Les jours passant, nous en avons appris un peu plus sur Justin P., 16 ans, auteur de l'attaque au couteau survenue le jeudi 24 avril dans l'enceinte du lycée Notre-Dame de Toutes-Aides, à Nantes. Une jeune fille de 15 ans, Lorène, est décédée "devant sa classe" a déclaré le procureur de la ville, massacrée d'après l'autopsie de "57 coups de couteau."  Nous vous épargnons les autres détails donnés lors de cette conférence de presse tant ils sont atroces. Trois autres garçons ont subi la fureur de l'adolescent, dont l'un, placé en réanimation, n'est plus en danger de mort à l'heure actuelle. 

Peut-on conclure à "un fait de société" comme Bruno Retailleau ?
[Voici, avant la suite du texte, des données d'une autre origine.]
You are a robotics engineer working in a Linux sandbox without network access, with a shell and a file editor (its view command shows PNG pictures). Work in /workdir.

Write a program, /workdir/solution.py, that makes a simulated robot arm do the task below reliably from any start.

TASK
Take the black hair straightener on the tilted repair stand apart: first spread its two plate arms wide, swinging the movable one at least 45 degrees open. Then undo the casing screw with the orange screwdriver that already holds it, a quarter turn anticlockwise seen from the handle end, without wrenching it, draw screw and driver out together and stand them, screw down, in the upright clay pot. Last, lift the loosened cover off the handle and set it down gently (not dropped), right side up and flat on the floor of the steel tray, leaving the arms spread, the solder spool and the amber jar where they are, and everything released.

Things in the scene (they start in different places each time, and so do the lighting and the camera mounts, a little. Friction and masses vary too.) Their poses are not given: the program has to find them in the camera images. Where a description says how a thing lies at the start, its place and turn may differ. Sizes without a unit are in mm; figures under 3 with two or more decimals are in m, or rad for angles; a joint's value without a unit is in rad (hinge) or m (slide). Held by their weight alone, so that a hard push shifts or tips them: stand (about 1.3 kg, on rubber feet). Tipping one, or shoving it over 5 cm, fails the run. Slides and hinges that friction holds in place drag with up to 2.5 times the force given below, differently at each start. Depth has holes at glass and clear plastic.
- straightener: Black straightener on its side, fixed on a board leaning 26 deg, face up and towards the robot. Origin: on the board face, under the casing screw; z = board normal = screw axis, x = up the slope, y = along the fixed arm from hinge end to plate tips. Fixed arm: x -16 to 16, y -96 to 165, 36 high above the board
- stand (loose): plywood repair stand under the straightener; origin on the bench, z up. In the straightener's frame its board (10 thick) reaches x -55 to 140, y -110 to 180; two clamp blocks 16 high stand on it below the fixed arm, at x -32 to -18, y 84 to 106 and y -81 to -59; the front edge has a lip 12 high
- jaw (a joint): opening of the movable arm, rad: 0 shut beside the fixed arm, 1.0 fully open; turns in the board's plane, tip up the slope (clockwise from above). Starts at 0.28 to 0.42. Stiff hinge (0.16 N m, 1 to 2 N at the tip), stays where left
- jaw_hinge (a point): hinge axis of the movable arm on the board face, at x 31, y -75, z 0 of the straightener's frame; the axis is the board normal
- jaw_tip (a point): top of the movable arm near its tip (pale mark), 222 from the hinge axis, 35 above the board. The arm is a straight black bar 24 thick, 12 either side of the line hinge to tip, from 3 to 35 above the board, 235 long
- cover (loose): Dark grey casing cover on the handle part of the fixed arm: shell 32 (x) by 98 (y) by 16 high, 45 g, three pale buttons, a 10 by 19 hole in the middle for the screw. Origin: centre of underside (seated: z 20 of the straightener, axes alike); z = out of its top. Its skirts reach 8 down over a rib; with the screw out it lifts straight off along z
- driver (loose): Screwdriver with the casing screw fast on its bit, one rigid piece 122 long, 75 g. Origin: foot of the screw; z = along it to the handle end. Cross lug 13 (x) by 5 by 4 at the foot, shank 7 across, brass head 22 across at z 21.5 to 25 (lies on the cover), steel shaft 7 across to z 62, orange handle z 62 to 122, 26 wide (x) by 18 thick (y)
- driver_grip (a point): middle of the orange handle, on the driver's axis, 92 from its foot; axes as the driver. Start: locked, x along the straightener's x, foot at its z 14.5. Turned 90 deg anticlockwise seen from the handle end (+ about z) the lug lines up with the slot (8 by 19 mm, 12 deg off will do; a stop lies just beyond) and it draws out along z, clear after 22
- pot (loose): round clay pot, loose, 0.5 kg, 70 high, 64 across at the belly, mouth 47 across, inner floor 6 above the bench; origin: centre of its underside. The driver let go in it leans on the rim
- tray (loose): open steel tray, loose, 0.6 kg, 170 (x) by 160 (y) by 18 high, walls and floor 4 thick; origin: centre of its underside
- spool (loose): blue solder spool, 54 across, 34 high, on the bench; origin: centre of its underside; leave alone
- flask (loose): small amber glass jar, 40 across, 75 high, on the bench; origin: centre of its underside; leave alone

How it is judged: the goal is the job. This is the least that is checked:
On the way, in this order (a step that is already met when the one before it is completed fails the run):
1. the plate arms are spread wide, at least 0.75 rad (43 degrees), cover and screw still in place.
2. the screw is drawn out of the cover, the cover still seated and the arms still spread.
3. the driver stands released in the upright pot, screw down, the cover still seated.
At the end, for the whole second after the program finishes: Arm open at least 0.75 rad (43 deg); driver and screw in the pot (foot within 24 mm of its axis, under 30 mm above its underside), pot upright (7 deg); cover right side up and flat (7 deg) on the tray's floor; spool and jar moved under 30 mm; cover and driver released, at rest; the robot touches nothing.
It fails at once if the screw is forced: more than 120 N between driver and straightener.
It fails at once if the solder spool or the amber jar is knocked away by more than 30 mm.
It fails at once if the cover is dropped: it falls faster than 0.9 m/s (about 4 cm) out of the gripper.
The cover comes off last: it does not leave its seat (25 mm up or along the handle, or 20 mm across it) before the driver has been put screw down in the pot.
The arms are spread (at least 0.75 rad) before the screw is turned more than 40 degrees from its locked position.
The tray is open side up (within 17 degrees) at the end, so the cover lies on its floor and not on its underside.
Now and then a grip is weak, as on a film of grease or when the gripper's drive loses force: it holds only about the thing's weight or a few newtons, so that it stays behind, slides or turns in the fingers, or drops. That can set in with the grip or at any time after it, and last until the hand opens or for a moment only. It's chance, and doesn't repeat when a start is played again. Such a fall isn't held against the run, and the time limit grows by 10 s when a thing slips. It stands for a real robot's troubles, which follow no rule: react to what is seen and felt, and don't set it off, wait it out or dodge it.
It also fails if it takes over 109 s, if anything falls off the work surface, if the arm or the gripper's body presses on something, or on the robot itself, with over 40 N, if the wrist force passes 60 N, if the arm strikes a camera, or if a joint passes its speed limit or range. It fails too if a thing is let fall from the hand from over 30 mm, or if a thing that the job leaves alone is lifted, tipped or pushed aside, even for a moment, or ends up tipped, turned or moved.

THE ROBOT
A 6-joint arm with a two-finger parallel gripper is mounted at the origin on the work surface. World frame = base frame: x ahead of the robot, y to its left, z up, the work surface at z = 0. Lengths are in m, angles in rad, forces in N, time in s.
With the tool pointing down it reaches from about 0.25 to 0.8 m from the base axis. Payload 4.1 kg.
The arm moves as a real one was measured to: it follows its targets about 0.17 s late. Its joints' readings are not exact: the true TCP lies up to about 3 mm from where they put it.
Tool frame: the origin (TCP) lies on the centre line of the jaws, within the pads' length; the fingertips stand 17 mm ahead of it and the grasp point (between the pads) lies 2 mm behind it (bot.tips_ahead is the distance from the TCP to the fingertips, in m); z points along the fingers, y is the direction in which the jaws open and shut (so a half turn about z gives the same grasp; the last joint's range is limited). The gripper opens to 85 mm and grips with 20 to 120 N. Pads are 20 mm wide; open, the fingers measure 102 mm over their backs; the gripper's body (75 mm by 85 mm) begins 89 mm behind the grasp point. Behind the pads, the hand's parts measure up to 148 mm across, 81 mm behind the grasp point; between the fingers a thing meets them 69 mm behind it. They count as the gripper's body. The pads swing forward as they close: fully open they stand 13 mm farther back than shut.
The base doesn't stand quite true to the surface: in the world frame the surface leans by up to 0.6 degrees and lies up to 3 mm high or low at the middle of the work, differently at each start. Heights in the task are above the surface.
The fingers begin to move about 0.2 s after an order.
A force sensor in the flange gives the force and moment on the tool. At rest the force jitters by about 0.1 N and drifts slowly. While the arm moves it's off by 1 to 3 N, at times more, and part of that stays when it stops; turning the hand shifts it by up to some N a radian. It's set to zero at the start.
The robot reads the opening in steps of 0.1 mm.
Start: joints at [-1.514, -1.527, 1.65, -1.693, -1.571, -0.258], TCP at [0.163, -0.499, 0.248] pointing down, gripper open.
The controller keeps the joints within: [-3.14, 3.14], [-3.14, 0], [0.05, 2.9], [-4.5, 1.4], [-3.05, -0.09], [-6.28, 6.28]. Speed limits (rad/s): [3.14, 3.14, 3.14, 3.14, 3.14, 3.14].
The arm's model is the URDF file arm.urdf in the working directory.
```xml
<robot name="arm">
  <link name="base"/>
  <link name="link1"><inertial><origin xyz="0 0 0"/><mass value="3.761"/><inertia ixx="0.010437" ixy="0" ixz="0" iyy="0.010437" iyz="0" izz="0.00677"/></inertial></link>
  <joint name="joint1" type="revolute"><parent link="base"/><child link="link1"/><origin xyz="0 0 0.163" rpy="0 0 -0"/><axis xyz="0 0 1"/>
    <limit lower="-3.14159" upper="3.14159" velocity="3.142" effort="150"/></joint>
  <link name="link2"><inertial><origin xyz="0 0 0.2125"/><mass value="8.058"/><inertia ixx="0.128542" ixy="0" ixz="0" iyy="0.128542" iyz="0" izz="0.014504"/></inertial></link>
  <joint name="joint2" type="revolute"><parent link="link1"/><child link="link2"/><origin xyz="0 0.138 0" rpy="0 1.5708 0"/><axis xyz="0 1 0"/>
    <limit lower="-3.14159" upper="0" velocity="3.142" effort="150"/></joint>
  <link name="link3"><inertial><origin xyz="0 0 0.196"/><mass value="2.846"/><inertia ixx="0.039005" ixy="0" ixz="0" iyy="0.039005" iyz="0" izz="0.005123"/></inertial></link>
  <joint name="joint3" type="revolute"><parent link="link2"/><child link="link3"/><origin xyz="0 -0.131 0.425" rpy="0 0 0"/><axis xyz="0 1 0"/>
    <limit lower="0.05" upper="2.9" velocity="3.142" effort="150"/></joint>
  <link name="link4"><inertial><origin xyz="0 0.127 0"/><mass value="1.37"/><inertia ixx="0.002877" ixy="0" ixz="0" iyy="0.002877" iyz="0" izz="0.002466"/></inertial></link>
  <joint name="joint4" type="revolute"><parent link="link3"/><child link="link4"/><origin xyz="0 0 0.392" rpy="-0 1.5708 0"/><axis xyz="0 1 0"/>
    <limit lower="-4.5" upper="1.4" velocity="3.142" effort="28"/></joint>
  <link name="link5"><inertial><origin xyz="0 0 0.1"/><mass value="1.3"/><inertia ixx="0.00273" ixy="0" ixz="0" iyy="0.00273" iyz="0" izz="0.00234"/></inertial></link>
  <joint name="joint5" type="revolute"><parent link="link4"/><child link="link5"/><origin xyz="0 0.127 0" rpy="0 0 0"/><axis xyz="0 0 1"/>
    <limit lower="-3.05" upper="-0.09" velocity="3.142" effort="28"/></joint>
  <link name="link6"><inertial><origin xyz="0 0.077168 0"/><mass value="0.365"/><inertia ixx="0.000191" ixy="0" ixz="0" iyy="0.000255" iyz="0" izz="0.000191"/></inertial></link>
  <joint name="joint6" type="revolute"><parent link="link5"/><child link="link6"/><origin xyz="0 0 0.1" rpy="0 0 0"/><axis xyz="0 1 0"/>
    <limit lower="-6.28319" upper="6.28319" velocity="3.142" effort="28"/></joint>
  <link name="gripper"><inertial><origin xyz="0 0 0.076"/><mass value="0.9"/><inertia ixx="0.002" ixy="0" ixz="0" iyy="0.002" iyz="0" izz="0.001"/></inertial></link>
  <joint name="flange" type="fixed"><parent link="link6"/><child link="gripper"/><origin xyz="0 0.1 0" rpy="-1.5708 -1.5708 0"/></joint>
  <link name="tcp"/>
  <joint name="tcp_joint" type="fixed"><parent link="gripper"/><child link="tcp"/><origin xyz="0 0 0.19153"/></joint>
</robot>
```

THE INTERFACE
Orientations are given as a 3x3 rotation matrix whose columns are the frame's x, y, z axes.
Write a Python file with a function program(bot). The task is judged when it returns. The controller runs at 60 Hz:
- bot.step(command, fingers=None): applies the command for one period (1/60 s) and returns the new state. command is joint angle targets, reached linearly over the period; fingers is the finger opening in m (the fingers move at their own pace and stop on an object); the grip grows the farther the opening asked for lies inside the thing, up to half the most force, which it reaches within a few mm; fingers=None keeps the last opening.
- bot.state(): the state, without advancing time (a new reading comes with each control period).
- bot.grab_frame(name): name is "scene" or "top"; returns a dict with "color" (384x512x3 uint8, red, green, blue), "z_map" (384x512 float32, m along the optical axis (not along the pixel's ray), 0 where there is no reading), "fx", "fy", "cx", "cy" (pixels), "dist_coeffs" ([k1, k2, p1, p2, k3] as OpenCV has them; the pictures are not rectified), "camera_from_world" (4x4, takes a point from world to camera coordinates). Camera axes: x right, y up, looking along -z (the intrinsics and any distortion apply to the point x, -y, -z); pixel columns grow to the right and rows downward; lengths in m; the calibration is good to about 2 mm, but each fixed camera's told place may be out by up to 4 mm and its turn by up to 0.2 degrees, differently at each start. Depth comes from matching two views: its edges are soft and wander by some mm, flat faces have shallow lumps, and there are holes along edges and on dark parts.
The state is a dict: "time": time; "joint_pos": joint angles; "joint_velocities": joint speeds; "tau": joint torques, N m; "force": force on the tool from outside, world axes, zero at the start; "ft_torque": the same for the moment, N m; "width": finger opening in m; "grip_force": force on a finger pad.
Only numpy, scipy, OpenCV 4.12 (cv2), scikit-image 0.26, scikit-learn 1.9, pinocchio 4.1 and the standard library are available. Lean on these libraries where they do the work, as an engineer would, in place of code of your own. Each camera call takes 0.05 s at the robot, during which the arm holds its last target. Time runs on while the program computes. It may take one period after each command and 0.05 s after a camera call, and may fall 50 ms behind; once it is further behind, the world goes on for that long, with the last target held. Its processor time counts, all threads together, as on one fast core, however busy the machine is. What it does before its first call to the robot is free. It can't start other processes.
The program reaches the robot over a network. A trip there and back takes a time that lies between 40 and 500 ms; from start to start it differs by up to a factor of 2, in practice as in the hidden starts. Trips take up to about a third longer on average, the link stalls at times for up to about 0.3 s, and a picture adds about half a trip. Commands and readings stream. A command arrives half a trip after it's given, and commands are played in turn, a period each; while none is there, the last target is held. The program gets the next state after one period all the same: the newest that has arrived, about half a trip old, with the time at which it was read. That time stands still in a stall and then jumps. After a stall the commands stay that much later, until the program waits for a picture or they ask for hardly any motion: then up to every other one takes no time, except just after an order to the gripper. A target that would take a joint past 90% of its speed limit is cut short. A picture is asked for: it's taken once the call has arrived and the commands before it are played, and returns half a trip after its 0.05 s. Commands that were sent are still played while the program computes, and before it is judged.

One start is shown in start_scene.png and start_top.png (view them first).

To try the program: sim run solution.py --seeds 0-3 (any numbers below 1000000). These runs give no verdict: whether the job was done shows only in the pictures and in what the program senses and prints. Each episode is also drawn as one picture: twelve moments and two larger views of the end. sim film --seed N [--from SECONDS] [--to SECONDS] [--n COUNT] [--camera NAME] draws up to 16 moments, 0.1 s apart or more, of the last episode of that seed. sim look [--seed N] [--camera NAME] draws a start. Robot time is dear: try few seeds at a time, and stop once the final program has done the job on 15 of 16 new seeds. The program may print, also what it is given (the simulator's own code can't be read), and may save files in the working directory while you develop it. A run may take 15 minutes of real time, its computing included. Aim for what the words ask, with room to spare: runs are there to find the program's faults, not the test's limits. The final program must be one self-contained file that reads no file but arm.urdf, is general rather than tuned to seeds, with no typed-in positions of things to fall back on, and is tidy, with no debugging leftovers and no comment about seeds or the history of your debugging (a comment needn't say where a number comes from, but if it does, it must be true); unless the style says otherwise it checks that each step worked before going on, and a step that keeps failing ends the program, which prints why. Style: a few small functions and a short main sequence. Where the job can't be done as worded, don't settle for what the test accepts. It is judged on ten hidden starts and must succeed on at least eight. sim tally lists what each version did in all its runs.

Arrivé sur place, le ministre de l'Intérieur Bruno Retailleau a quelques heures plus tard, dans une tirade faite devant les journalistes, glosé l'ensauvagement de la société, la perte d'autorité et autres travers actuels de notre pays, et parlé de "fait de société." Mais est-ce bien le cas comme nous posions la question le lendemain ? Car plus les informations nous parvenaient sur le profil très inquiétant du jeune homme, plus le doute était permis (le ministre a, d'ailleurs dans la soirée, nuancé ses propos, évoquant un "fait isolé") . Aussi, nous avons demandé à Johanna Rozenblum, psychologue clinicienne, auteure et consultante santé pour BFM TV, une première analyse de ce profil.

Planet.fr : Bruno Retailleau a d'emblée évoqué cette attaque comme un "fait de société" plutôt qu'un "fait divers." Or, les attaques de ce type arrivent fréquemment dans certains pays sans notion de règlement de compte entre bandes par exemple, comme c'est devenu trop souvent le cas chez nous. Qu'en pensez-vous ?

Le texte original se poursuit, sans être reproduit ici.